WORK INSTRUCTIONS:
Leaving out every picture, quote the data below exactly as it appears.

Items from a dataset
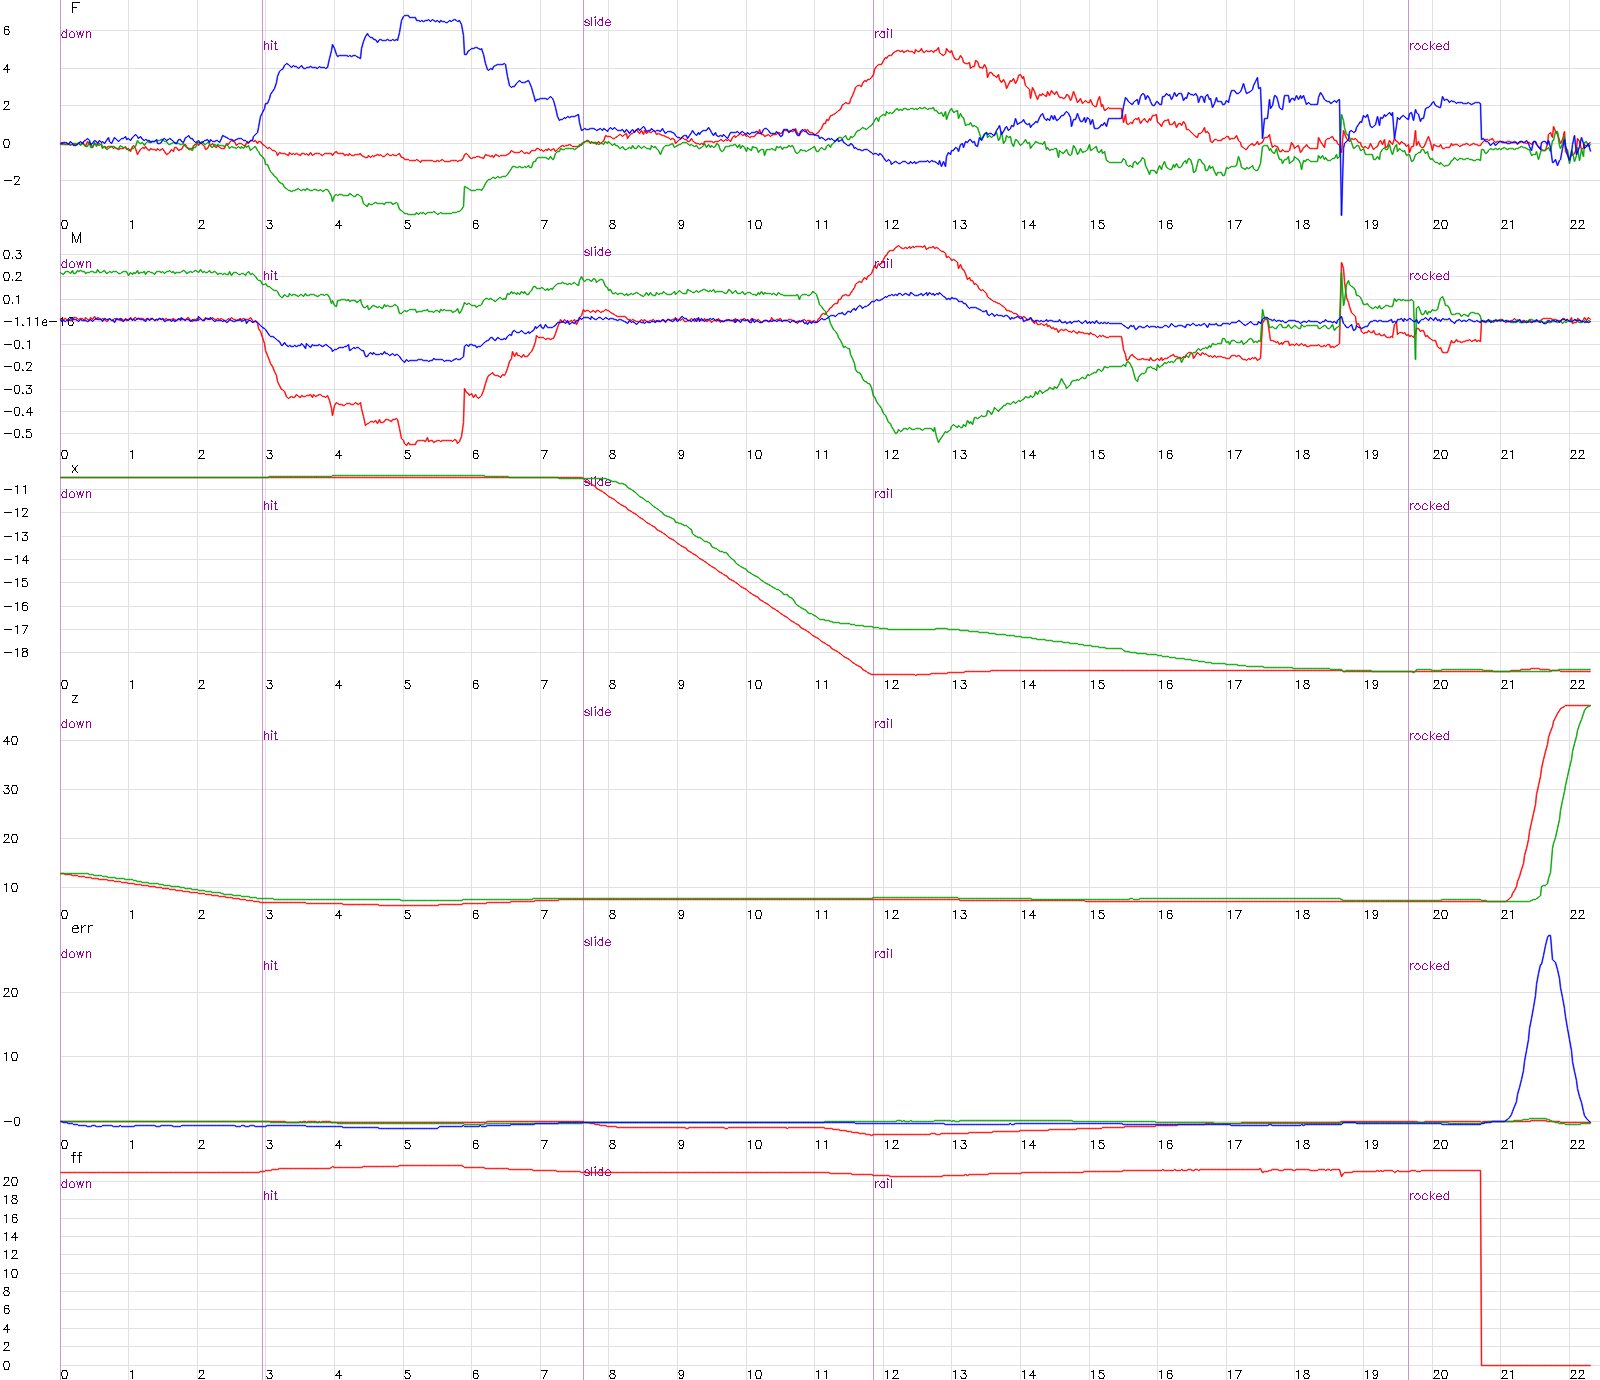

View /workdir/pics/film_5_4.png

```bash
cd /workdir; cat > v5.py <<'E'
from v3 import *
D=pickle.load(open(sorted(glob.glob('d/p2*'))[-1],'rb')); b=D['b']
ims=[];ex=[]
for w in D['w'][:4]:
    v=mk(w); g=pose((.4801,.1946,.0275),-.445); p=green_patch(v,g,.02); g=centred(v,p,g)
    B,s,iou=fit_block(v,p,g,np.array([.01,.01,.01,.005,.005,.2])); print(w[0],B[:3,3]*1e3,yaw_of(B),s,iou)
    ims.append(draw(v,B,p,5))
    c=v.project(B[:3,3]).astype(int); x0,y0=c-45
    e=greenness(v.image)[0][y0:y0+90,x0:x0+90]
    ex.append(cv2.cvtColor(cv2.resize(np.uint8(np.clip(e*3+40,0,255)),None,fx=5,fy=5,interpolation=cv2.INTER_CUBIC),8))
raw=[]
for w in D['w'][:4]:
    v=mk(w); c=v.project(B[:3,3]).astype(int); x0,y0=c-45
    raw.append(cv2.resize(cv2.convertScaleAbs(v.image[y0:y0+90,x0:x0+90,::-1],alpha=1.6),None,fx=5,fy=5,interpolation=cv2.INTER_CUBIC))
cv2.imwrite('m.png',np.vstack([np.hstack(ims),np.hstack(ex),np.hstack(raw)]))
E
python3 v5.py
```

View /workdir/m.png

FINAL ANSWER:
View /workdir/pics/film_5_4.png

```bash
cd /workdir; cat > v5.py <<'E'
from v3 import *
D=pickle.load(open(sorted(glob.glob('d/p2*'))[-1],'rb')); b=D['b']
ims=[];ex=[]
for w in D['w'][:4]:
    v=mk(w); g=pose((.4801,.1946,.0275),-.445); p=green_patch(v,g,.02); g=centred(v,p,g)
    B,s,iou=fit_block(v,p,g,np.array([.01,.01,.01,.005,.005,.2])); print(w[0],B[:3,3]*1e3,yaw_of(B),s,iou)
    ims.append(draw(v,B,p,5))
    c=v.project(B[:3,3]).astype(int); x0,y0=c-45
    e=greenness(v.image)[0][y0:y0+90,x0:x0+90]
    ex.append(cv2.cvtColor(cv2.resize(np.uint8(np.clip(e*3+40,0,255)),None,fx=5,fy=5,interpolation=cv2.INTER_CUBIC),8))
raw=[]
for w in D['w'][:4]:
    v=mk(w); c=v.project(B[:3,3]).astype(int); x0,y0=c-45
    raw.append(cv2.resize(cv2.convertScaleAbs(v.image[y0:y0+90,x0:x0+90,::-1],alpha=1.6),None,fx=5,fy=5,interpolation=cv2.INTER_CUBIC))
cv2.imwrite('m.png',np.vstack([np.hstack(ims),np.hstack(ex),np.hstack(raw)]))
E
python3 v5.py
```

View /workdir/m.png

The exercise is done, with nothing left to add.